Launch the Turso CLI binary with the `--mcp` flag: `/path/to/tursodb --mcp`. This starts the JSON-RPC server that listens on stdin and writes responses to stdout, as implemented in [`cli/mcp_server.rs`](https://github.com/tursodatabase/turso/blob/main/cli/mcp_server.rs). The server remains active until the AI assistant closes the pipe or sends an interrupt signal.

### What database operations can AI assistants perform through the MCP server?

AI assistants can invoke five primary tools: `open_database` to connect to a file, `query` for read-only SELECT statements, `execute` for write operations (INSERT, UPDATE, DELETE, DDL), `list_tables` to see all tables, and `describe_table` to inspect schemas.
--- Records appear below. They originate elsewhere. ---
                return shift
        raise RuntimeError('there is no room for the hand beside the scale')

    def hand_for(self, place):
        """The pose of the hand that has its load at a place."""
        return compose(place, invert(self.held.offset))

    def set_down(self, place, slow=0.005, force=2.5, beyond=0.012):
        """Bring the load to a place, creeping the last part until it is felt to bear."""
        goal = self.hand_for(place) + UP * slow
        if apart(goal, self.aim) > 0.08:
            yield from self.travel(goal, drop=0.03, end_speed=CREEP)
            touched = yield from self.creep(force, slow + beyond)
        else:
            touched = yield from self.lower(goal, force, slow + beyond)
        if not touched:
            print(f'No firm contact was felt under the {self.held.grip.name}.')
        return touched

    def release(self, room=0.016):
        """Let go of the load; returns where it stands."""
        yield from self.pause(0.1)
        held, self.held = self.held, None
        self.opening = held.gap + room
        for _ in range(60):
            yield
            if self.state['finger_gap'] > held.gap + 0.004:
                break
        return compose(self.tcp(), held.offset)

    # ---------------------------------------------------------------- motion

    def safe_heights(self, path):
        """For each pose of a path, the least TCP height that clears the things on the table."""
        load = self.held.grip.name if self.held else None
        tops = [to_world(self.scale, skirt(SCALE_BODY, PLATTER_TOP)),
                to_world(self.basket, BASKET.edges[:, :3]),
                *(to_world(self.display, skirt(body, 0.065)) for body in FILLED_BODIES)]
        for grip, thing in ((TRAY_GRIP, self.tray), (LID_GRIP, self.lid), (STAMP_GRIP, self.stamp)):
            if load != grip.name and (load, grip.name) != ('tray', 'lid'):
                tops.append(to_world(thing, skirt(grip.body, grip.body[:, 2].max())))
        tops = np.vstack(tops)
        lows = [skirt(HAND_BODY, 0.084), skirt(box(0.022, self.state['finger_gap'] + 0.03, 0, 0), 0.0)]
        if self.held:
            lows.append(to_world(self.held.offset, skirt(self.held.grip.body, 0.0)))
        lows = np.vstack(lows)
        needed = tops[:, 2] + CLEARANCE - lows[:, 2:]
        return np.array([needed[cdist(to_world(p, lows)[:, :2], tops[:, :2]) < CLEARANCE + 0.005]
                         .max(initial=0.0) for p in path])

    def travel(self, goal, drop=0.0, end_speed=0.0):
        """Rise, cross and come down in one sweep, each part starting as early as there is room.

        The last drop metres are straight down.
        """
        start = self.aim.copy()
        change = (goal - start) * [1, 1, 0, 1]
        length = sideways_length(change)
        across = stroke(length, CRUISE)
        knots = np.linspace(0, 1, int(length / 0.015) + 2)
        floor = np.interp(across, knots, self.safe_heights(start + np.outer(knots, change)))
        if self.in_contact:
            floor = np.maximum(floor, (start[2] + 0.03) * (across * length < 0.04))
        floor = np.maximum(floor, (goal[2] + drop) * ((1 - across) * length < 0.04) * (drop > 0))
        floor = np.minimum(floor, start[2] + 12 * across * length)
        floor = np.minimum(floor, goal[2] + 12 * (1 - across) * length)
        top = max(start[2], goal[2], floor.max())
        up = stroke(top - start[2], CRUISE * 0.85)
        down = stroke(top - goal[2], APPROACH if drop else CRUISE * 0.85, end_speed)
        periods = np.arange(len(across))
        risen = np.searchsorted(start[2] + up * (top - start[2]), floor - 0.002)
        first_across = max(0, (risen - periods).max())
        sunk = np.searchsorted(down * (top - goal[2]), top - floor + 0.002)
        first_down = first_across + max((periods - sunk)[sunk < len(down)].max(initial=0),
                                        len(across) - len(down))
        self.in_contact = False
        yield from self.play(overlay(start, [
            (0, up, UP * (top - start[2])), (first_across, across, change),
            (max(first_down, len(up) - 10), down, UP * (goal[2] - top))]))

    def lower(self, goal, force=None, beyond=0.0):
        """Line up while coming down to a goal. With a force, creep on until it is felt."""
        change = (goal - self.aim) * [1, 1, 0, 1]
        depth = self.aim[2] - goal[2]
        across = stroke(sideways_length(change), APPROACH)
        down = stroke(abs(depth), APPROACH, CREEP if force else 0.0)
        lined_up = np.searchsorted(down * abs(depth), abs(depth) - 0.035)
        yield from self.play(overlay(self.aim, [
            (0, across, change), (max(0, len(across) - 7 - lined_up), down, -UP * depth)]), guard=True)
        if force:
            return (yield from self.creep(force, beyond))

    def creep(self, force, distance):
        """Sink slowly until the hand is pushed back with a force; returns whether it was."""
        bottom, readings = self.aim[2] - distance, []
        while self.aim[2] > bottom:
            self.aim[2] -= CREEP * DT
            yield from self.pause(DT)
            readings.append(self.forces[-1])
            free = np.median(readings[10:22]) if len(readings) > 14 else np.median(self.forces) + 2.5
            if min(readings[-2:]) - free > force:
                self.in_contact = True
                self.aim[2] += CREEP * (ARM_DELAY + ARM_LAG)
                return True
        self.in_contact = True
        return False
These tools are dispatched through the `tools/call` method in [`cli/mcp_server.rs`](https://github.com/tursodatabase/turso/blob/main/cli/mcp_server.rs) (lines 100-111).

### Why does the Turso MCP server use stdin/stdout instead of HTTP?

The stdin/stdout transport allows AI assistants to spawn the `tursodb --mcp` process as a child and maintain a persistent, stateful connection without network ports or authentication complexity. This design, found in [`cli/mcp_server.rs`](https://github.com/tursodatabase/turso/blob/main/cli/mcp_server.rs) (lines 69-76), enables secure local operation where the AI tool controls the process lifecycle directly.

### Can multiple AI assistants connect to the same Turso database simultaneously through MCP?

Each MCP server instance manages one `Connection` object stored in `self.conn`. While a single server process can handle sequential requests from one AI assistant, multiple assistants require separate `tursodb --mcp` processes. Each process opens its own database connection, though SQLite's file locking ensures consistency when accessing the same database file.